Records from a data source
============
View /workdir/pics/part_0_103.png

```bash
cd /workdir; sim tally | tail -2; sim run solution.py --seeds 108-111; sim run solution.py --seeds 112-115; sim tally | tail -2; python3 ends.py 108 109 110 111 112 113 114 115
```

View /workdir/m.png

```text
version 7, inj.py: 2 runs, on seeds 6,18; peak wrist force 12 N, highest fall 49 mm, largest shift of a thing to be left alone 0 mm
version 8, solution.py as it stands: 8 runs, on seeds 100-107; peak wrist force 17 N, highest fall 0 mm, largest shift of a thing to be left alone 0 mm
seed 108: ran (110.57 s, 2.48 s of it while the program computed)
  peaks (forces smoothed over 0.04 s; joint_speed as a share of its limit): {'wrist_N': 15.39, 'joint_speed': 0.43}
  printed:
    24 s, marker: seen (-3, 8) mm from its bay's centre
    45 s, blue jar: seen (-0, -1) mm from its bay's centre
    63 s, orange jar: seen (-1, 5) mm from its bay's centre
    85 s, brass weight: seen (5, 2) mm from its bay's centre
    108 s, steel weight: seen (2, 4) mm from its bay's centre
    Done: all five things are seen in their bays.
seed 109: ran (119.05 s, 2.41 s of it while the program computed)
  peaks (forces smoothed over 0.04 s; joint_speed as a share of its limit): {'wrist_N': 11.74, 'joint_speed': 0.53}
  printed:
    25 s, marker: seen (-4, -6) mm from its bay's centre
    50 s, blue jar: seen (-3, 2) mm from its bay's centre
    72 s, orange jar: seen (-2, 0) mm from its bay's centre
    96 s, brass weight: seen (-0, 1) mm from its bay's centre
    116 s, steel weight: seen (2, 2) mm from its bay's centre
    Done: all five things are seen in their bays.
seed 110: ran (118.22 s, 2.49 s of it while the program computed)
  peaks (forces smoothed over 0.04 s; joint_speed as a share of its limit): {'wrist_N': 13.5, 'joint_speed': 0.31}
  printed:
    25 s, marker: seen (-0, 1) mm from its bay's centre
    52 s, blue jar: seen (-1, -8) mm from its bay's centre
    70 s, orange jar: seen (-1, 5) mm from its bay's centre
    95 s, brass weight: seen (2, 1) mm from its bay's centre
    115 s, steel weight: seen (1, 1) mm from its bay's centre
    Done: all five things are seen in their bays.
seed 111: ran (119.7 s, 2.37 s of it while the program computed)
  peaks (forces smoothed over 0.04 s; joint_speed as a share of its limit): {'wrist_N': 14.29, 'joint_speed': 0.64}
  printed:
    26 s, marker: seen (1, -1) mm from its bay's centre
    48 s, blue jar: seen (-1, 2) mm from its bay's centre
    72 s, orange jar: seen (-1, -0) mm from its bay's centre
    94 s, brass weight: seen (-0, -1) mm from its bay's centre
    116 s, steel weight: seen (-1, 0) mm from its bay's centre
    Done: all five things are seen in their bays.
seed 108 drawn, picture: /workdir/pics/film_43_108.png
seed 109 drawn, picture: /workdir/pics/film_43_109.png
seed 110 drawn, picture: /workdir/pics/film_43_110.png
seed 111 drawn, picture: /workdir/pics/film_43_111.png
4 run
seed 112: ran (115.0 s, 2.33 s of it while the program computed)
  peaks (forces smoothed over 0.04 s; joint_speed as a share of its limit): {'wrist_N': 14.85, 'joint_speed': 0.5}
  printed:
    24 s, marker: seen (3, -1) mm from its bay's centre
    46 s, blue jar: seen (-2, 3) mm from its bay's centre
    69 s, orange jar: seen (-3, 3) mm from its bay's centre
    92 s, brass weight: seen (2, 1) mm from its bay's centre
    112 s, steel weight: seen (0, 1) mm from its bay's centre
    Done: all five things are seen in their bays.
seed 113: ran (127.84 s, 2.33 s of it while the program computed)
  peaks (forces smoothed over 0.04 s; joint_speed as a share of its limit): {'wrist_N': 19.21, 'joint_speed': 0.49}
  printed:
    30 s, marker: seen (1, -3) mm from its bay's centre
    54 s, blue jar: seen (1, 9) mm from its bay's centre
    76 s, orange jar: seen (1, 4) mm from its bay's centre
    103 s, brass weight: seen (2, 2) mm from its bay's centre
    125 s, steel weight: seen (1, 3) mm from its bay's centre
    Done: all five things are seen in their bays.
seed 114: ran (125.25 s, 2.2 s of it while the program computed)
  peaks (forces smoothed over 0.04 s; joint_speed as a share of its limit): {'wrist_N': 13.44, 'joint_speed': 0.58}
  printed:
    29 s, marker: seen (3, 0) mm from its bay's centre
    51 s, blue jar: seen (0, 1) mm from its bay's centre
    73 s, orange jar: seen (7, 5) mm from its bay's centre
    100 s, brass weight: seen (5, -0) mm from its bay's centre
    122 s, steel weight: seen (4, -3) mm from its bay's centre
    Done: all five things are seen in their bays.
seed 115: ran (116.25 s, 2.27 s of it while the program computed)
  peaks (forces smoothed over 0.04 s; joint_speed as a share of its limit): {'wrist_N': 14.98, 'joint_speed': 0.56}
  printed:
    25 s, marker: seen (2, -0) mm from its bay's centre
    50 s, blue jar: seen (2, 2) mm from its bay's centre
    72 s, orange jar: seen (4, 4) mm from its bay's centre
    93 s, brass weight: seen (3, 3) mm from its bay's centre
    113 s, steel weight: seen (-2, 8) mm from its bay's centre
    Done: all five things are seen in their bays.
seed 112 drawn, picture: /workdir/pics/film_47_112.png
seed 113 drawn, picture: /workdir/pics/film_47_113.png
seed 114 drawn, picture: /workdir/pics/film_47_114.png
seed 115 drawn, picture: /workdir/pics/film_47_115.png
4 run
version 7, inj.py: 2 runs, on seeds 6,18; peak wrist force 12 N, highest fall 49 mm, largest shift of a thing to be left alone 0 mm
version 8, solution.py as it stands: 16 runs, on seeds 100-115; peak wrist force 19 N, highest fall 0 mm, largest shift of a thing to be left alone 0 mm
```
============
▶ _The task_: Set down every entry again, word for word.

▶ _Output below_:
View /workdir/pics/part_0_103.png

```bash
cd /workdir; sim tally | tail -2; sim run solution.py --seeds 108-111; sim run solution.py --seeds 112-115; sim tally | tail -2; python3 ends.py 108 109 110 111 112 113 114 115
```

View /workdir/m.png

```text
version 7, inj.py: 2 runs, on seeds 6,18; peak wrist force 12 N, highest fall 49 mm, largest shift of a thing to be left alone 0 mm
version 8, solution.py as it stands: 8 runs, on seeds 100-107; peak wrist force 17 N, highest fall 0 mm, largest shift of a thing to be left alone 0 mm
seed 108: ran (110.57 s, 2.48 s of it while the program computed)
  peaks (forces smoothed over 0.04 s; joint_speed as a share of its limit): {'wrist_N': 15.39, 'joint_speed': 0.43}
  printed:
    24 s, marker: seen (-3, 8) mm from its bay's centre
    45 s, blue jar: seen (-0, -1) mm from its bay's centre
    63 s, orange jar: seen (-1, 5) mm from its bay's centre
    85 s, brass weight: seen (5, 2) mm from its bay's centre
    108 s, steel weight: seen (2, 4) mm from its bay's centre
    Done: all five things are seen in their bays.
seed 109: ran (119.05 s, 2.41 s of it while the program computed)
  peaks (forces smoothed over 0.04 s; joint_speed as a share of its limit): {'wrist_N': 11.74, 'joint_speed': 0.53}
  printed:
    25 s, marker: seen (-4, -6) mm from its bay's centre
    50 s, blue jar: seen (-3, 2) mm from its bay's centre
    72 s, orange jar: seen (-2, 0) mm from its bay's centre
    96 s, brass weight: seen (-0, 1) mm from its bay's centre
    116 s, steel weight: seen (2, 2) mm from its bay's centre
    Done: all five things are seen in their bays.
seed 110: ran (118.22 s, 2.49 s of it while the program computed)
  peaks (forces smoothed over 0.04 s; joint_speed as a share of its limit): {'wrist_N': 13.5, 'joint_speed': 0.31}
  printed:
    25 s, marker: seen (-0, 1) mm from its bay's centre
    52 s, blue jar: seen (-1, -8) mm from its bay's centre
    70 s, orange jar: seen (-1, 5) mm from its bay's centre
    95 s, brass weight: seen (2, 1) mm from its bay's centre
    115 s, steel weight: seen (1, 1) mm from its bay's centre
    Done: all five things are seen in their bays.
seed 111: ran (119.7 s, 2.37 s of it while the program computed)
  peaks (forces smoothed over 0.04 s; joint_speed as a share of its limit): {'wrist_N': 14.29, 'joint_speed': 0.64}
  printed:
    26 s, marker: seen (1, -1) mm from its bay's centre
    48 s, blue jar: seen (-1, 2) mm from its bay's centre
    72 s, orange jar: seen (-1, -0) mm from its bay's centre
    94 s, brass weight: seen (-0, -1) mm from its bay's centre
    116 s, steel weight: seen (-1, 0) mm from its bay's centre
    Done: all five things are seen in their bays.
seed 108 drawn, picture: /workdir/pics/film_43_108.png
seed 109 drawn, picture: /workdir/pics/film_43_109.png
seed 110 drawn, picture: /workdir/pics/film_43_110.png
seed 111 drawn, picture: /workdir/pics/film_43_111.png
4 run
seed 112: ran (115.0 s, 2.33 s of it while the program computed)
  peaks (forces smoothed over 0.04 s; joint_speed as a share of its limit): {'wrist_N': 14.85, 'joint_speed': 0.5}
  printed:
    24 s, marker: seen (3, -1) mm from its bay's centre
    46 s, blue jar: seen (-2, 3) mm from its bay's centre
    69 s, orange jar: seen (-3, 3) mm from its bay's centre
    92 s, brass weight: seen (2, 1) mm from its bay's centre
    112 s, steel weight: seen (0, 1) mm from its bay's centre
    Done: all five things are seen in their bays.
seed 113: ran (127.84 s, 2.33 s of it while the program computed)
  peaks (forces smoothed over 0.04 s; joint_speed as a share of its limit): {'wrist_N': 19.21, 'joint_speed': 0.49}
  printed:
    30 s, marker: seen (1, -3) mm from its bay's centre
    54 s, blue jar: seen (1, 9) mm from its bay's centre
    76 s, orange jar: seen (1, 4) mm from its bay's centre
    103 s, brass weight: seen (2, 2) mm from its bay's centre
    125 s, steel weight: seen (1, 3) mm from its bay's centre
    Done: all five things are seen in their bays.
seed 114: ran (125.25 s, 2.2 s of it while the program computed)
  peaks (forces smoothed over 0.04 s; joint_speed as a share of its limit): {'wrist_N': 13.44, 'joint_speed': 0.58}
  printed:
    29 s, marker: seen (3, 0) mm from its bay's centre
    51 s, blue jar: seen (0, 1) mm from its bay's centre
    73 s, orange jar: seen (7, 5) mm from its bay's centre
    100 s, brass weight: seen (5, -0) mm from its bay's centre
    122 s, steel weight: seen (4, -3) mm from its bay's centre
    Done: all five things are seen in their bays.
seed 115: ran (116.25 s, 2.27 s of it while the program computed)
  peaks (forces smoothed over 0.04 s; joint_speed as a share of its limit): {'wrist_N': 14.98, 'joint_speed': 0.56}
  printed:
    25 s, marker: seen (2, -0) mm from its bay's centre
    50 s, blue jar: seen (2, 2) mm from its bay's centre
    72 s, orange jar: seen (4, 4) mm from its bay's centre
    93 s, brass weight: seen (3, 3) mm from its bay's centre
    113 s, steel weight: seen (-2, 8) mm from its bay's centre
    Done: all five things are seen in their bays.
seed 112 drawn, picture: /workdir/pics/film_47_112.png
seed 113 drawn, picture: /workdir/pics/film_47_113.png
seed 114 drawn, picture: /workdir/pics/film_47_114.png
seed 115 drawn, picture: /workdir/pics/film_47_115.png
4 run
version 7, inj.py: 2 runs, on seeds 6,18; peak wrist force 12 N, highest fall 49 mm, largest shift of a thing to be left alone 0 mm
version 8, solution.py as it stands: 16 runs, on seeds 100-115; peak wrist force 19 N, highest fall 0 mm, largest shift of a thing to be left alone 0 mm
```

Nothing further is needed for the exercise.